AC electric motor repair is frequently done these days, typically for generator turbines and the like, whether for power plants or ship and aircraft engines.
Nothing unusual about any of that.
But once upon a time, just a little over a century ago, AC, or alternating current, and DC, or direct current, were quite controversial matters – especially for the two men bitterly locked in what would become recognized to history as the great War of the Currents.

Yes, AC electric motor repair is common enough these days, but back then, AC was new, and originally appeared unsafe – ironic considering that it won out over DC in lots of applications because of its superior safety.
But before this came about, there were the most acrimonious protests, right down to court battles, not to mention personal smearing strategies in the court of public opinion, against AC, the newer technology.
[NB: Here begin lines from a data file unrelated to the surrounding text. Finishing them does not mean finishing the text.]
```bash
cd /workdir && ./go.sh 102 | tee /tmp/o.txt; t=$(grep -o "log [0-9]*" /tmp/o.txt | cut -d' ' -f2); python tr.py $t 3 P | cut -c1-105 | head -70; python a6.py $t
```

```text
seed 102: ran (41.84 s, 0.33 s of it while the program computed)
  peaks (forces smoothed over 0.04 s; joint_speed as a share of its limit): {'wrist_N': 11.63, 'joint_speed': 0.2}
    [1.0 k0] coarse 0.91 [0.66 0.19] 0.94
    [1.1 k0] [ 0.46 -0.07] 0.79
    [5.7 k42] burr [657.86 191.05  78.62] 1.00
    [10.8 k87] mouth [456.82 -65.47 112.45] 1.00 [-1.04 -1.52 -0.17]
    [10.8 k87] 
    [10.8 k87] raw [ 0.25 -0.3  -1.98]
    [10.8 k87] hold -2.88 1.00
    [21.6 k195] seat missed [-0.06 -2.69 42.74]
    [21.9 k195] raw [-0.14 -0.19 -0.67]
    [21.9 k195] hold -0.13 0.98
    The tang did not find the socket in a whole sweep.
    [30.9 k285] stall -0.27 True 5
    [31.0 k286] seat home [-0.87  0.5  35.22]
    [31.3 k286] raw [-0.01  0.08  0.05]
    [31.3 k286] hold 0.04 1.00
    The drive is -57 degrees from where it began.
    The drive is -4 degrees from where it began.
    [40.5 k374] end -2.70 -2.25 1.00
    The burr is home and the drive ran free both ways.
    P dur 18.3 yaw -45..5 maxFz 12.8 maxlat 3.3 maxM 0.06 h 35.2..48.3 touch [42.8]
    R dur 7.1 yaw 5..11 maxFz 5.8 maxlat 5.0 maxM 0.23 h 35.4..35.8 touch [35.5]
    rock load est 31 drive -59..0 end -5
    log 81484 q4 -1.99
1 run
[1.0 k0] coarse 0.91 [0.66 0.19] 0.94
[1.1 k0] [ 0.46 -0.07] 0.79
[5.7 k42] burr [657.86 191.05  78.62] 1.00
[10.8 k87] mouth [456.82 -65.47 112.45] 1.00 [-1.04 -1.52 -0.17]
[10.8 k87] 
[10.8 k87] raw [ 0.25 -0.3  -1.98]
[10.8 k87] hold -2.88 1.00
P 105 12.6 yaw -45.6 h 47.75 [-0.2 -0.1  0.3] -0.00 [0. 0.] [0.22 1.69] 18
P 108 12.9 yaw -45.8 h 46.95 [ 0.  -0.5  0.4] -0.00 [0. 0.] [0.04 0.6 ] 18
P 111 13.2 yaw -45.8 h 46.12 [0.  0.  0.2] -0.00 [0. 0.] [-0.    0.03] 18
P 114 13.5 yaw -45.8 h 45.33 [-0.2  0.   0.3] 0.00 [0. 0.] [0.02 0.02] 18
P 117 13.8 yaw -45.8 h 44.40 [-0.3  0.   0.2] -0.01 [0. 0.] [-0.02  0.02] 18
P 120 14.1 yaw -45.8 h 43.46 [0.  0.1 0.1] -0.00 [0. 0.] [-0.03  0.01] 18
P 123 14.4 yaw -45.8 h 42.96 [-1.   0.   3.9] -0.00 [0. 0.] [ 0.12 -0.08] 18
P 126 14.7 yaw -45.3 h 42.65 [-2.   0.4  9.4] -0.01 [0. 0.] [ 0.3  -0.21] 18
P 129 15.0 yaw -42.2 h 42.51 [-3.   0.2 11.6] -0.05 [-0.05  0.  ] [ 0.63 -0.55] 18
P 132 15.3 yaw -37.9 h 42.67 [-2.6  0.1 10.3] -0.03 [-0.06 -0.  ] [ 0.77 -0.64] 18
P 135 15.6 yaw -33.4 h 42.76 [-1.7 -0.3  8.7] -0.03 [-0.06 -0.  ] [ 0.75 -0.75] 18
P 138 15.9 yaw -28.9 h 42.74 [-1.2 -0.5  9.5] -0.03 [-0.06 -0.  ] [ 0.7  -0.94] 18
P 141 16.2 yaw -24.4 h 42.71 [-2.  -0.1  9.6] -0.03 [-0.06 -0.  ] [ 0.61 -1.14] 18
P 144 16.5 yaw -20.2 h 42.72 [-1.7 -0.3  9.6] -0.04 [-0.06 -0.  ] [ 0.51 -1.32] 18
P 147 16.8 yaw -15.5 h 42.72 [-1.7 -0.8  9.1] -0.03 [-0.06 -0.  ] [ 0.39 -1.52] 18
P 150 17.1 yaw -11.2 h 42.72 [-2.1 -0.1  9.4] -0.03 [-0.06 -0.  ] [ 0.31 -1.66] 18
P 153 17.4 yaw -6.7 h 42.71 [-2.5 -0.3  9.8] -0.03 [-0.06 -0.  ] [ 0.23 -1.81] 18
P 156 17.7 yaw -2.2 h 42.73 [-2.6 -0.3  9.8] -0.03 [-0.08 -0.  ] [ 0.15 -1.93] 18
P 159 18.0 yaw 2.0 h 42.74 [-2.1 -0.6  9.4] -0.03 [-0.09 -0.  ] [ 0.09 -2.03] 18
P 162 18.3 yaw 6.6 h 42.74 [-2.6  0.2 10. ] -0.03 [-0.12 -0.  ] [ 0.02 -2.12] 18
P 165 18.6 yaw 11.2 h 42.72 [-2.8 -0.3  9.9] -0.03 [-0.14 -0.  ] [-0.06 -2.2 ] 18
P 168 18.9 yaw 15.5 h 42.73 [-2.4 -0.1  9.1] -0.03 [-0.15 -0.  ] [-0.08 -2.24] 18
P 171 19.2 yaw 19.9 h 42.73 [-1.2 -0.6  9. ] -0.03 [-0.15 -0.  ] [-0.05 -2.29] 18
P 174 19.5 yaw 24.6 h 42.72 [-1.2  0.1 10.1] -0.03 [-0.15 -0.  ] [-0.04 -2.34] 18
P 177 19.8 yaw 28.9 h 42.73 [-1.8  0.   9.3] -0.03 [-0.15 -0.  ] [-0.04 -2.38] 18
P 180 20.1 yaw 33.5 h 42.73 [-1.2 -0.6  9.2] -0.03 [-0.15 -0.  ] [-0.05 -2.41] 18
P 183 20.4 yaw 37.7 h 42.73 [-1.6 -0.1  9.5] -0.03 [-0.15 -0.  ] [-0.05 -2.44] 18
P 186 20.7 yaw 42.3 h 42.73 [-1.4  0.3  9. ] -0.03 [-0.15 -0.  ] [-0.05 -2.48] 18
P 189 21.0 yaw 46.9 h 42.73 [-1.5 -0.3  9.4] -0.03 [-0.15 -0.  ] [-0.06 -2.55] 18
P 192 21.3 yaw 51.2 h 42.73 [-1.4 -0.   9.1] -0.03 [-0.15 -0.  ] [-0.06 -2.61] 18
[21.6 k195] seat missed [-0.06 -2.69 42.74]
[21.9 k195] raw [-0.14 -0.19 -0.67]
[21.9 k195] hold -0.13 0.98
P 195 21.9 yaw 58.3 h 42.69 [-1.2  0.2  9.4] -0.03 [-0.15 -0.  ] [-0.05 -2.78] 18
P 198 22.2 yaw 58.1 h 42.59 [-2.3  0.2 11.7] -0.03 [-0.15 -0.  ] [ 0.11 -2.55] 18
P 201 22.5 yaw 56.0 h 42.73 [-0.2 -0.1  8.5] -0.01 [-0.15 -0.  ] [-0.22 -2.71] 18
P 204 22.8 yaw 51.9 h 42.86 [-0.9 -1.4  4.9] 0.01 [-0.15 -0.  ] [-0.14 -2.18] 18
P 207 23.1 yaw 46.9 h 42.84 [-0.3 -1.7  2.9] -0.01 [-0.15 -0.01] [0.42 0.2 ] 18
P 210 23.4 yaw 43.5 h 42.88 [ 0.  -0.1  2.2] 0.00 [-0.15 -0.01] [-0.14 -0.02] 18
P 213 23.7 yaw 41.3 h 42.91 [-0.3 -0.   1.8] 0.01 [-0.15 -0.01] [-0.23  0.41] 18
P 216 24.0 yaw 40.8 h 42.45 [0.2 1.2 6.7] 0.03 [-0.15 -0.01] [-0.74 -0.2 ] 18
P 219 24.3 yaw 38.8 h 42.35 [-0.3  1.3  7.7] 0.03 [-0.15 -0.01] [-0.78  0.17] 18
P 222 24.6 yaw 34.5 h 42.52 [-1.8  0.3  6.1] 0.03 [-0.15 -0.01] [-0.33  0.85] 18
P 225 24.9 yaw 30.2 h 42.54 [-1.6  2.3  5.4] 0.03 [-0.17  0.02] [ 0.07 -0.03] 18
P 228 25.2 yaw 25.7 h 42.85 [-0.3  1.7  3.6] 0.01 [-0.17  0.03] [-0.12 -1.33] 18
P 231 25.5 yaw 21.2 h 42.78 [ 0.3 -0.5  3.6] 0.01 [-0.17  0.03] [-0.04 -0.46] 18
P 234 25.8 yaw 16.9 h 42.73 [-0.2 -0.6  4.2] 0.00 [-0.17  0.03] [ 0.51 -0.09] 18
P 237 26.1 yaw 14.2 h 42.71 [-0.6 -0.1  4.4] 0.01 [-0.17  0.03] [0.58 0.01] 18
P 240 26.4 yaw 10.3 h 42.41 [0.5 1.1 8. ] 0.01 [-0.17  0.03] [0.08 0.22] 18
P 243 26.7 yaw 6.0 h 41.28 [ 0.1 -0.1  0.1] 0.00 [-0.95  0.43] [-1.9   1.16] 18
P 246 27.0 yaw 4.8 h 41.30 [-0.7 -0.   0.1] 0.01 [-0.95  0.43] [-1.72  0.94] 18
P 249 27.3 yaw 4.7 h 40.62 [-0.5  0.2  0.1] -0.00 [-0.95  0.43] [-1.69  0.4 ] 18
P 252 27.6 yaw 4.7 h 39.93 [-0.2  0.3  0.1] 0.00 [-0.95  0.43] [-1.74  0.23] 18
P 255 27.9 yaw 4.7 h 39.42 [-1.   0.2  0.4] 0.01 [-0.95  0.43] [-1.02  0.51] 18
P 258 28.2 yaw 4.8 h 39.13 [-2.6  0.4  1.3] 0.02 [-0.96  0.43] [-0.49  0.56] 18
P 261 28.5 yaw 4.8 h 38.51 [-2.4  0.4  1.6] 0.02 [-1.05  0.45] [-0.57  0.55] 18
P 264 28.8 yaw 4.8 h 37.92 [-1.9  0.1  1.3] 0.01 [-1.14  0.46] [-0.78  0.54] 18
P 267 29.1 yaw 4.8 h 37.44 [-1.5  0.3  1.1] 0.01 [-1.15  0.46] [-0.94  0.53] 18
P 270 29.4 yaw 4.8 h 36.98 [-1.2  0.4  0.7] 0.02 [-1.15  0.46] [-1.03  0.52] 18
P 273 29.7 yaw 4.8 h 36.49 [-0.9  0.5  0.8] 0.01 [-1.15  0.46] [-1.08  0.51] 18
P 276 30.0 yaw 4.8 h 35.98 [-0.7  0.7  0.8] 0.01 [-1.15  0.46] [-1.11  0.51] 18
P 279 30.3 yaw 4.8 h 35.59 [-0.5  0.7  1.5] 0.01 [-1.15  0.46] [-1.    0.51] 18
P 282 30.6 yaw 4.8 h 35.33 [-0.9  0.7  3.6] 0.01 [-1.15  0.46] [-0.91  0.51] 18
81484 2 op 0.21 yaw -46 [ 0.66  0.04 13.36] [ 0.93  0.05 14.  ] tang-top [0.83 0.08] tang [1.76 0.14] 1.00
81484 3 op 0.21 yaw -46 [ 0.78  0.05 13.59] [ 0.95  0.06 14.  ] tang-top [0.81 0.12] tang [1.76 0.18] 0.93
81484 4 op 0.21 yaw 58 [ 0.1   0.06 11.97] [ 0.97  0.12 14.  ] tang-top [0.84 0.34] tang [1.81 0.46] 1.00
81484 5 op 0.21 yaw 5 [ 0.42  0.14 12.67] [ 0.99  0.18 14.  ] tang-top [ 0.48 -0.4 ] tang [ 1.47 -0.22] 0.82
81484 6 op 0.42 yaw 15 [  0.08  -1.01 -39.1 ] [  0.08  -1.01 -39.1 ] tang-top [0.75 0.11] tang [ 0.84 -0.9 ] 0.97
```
While it’s arguable that the superior AC standard would have finally been adopted, it’s almost certain that the campaign against it, and its most well known proponent, delayed its widespread use for quite a few years.
While something like AC electric motor repair is still rather qualified work, it isn’t the revoluntionary thing it was back when engines running on AC were considered exotic and, as mentioned before, dangerous.

Thomas Edison, the excellent inventor, used AC’s initial faults as a way of personally attacking his one-time assistant Nikola Tesla, another brilliant mind.
Likely due to qualified jealousy (though a lot of money had also been at stake, as numerous patent royalties were included), Edison went to great measures to discredit not only the technology but its most prominent proponent – to the point of macabre demonstrations electrocuting animals and also a condemned prisoner in order to get the public agitated against AC!